В пустыне всякое мелкое обстоятельство наводит на размышление, нет, по-видимому, ничего случайного в ней. Хотя я в первый раз находился в подобном положении, однако инстинктивно понял, что недалеко от меня происходит что-то необыкновенное. Я заставил свою лошадь лечь, стянул ей своим поясом морду, чтобы она не заржала, и сам, опустившись на землю, протянул руку к курку ружья, напрягая слух с замирающим сердцем и вглядываясь в волнующуюся траву равнины, которая раскидывалась передо мною. Я приготовился на все.
Место, занятое мною, находилось посреди непроницаемой чащи, на опушке леса, который составлял в этой печальной пустыне как бы оазис; оно представляло отличную засаду, и я был окончательно защищен от опасности, которая, без сомнения, приближалась.
Я не ошибся.
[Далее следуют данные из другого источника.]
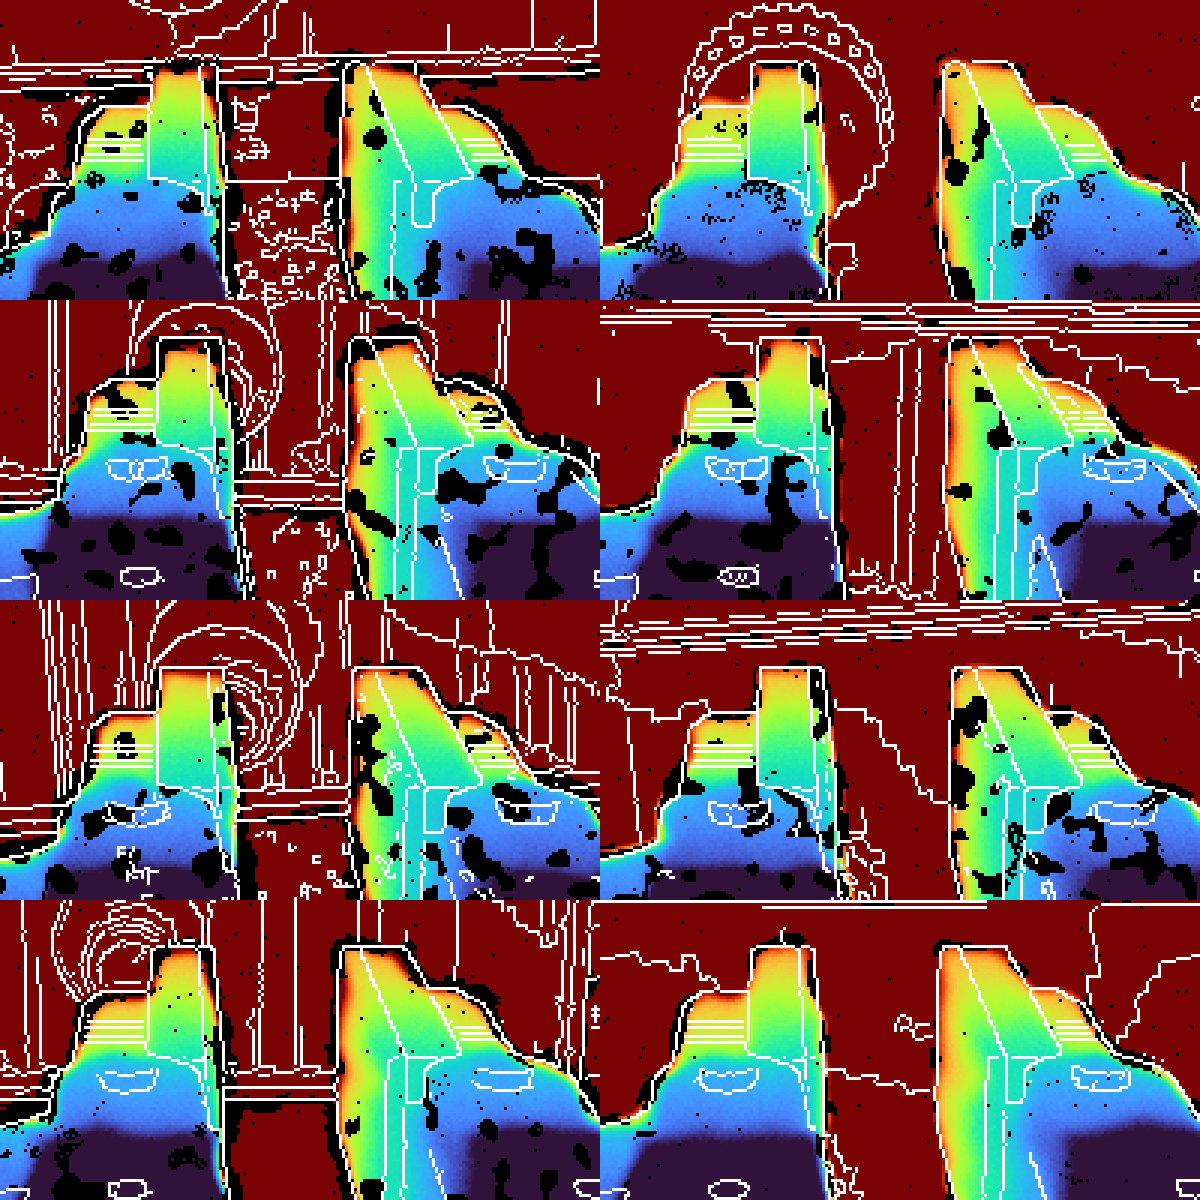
Едва прошло четверть часа с тех пор, когда меня предостерегли птицы, как до моего уха уже донесся шум шибко скачущей лошади; скоро я увидел всадника, который, пригнувшись к седельной луке, скакал сломя голову прямо к тому месту, где я спрятался.
Не доезжая до меня двадцати шагов, ездок остановился, соскочив на землю, стал под защиту скалы, скрытой деревьями, зарядил ружье и, нагнувшись вперед, казалось, с беспокойством прислушивался к самым слабым звукам пустыни.
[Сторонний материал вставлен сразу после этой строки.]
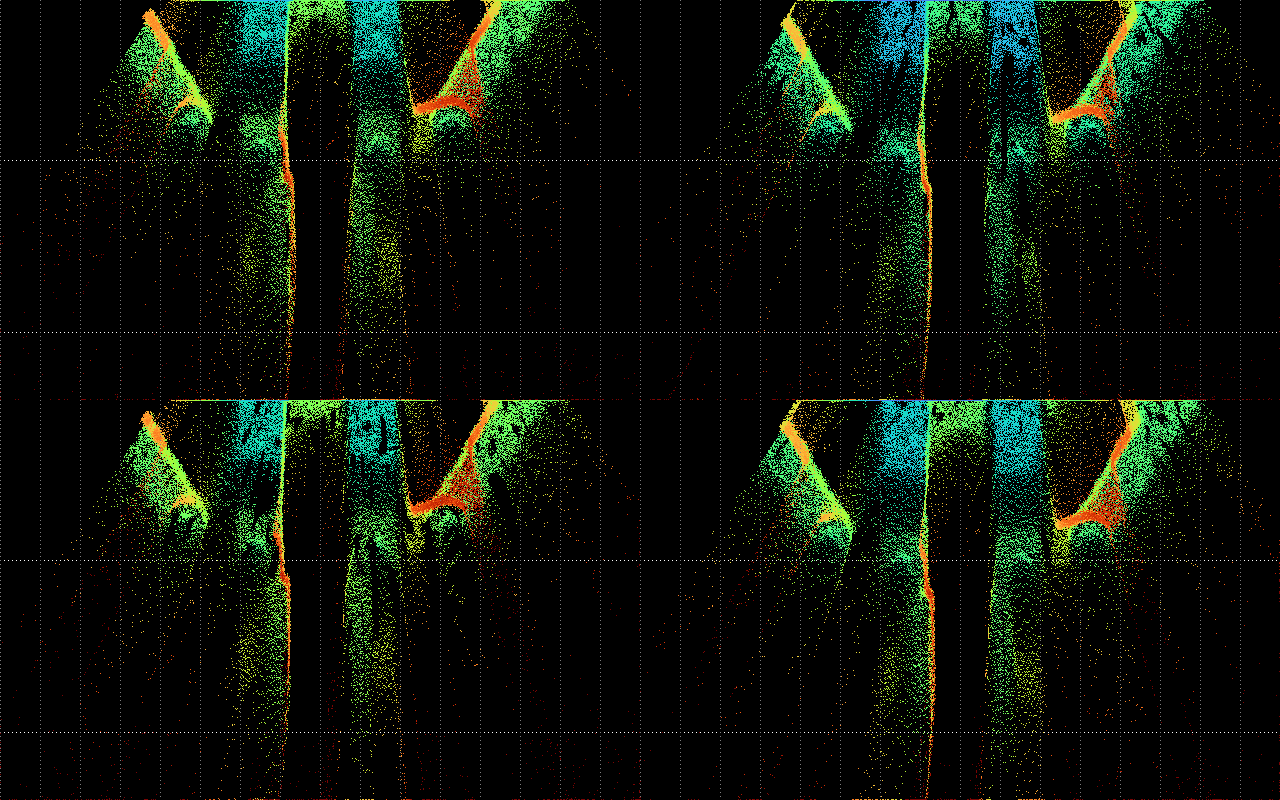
Незнакомец, насколько мог я разглядеть, бросив на него беглый взгляд, принадлежал к белому племени; ему было от тридцати пяти до сорока лет; энергичные черты его лица, оживленные скачкой и волнением, были красивы, правильны, с отпечатком благородства и выражали необыкновенную смелость; ростом он был немного повыше среднего и хорошо сложен, плечи его показывали страшную силу. Костюм обозначал гаучо восточной банды, — я был одет в такое же платье, т. е. жакетку каштанового цвета, белый жилет, chimpa небесно-голубого цвета, белые calzoneillos с бахромами, выставлявшиеся из-под панталон голубого сукна; poncho (плащ) был перекинут через левое плечо, за поясом позади торчал нож; из-под красной фригийской шапки, надвинутой на лоб, выбились кудри густых волос, в беспорядке разбросанных по плечам.
В этом человеке, которого угрожающая опасность окружила таинственным ореолом, было что-то величественное, гордое и решительное, возбуждающее сочувствие.
Вдруг он отскочил назад, стал на одно колено и прицелился.
В то же мгновение десять всадников, вооруженных длинными пиками, выскочили из травы с удивительной скоростью и бросились к тому месту, где находился гаучо, вертя над головами ужасные боласы 3.
То были Indies bravos (непокоренные индейцы).
Я невольно вздрогнул, когда узнал их; по всей вероятности, мне приходилось присутствовать при неравном бое одного человека против десяти; гаучо хотя без сомнения и предвидел гибельный для себя исход этого нападения, оставался холоден и спокоен и, нахмурив брови, решился биться до последней капли крови и лучше умереть, чем сдаться диким врагам.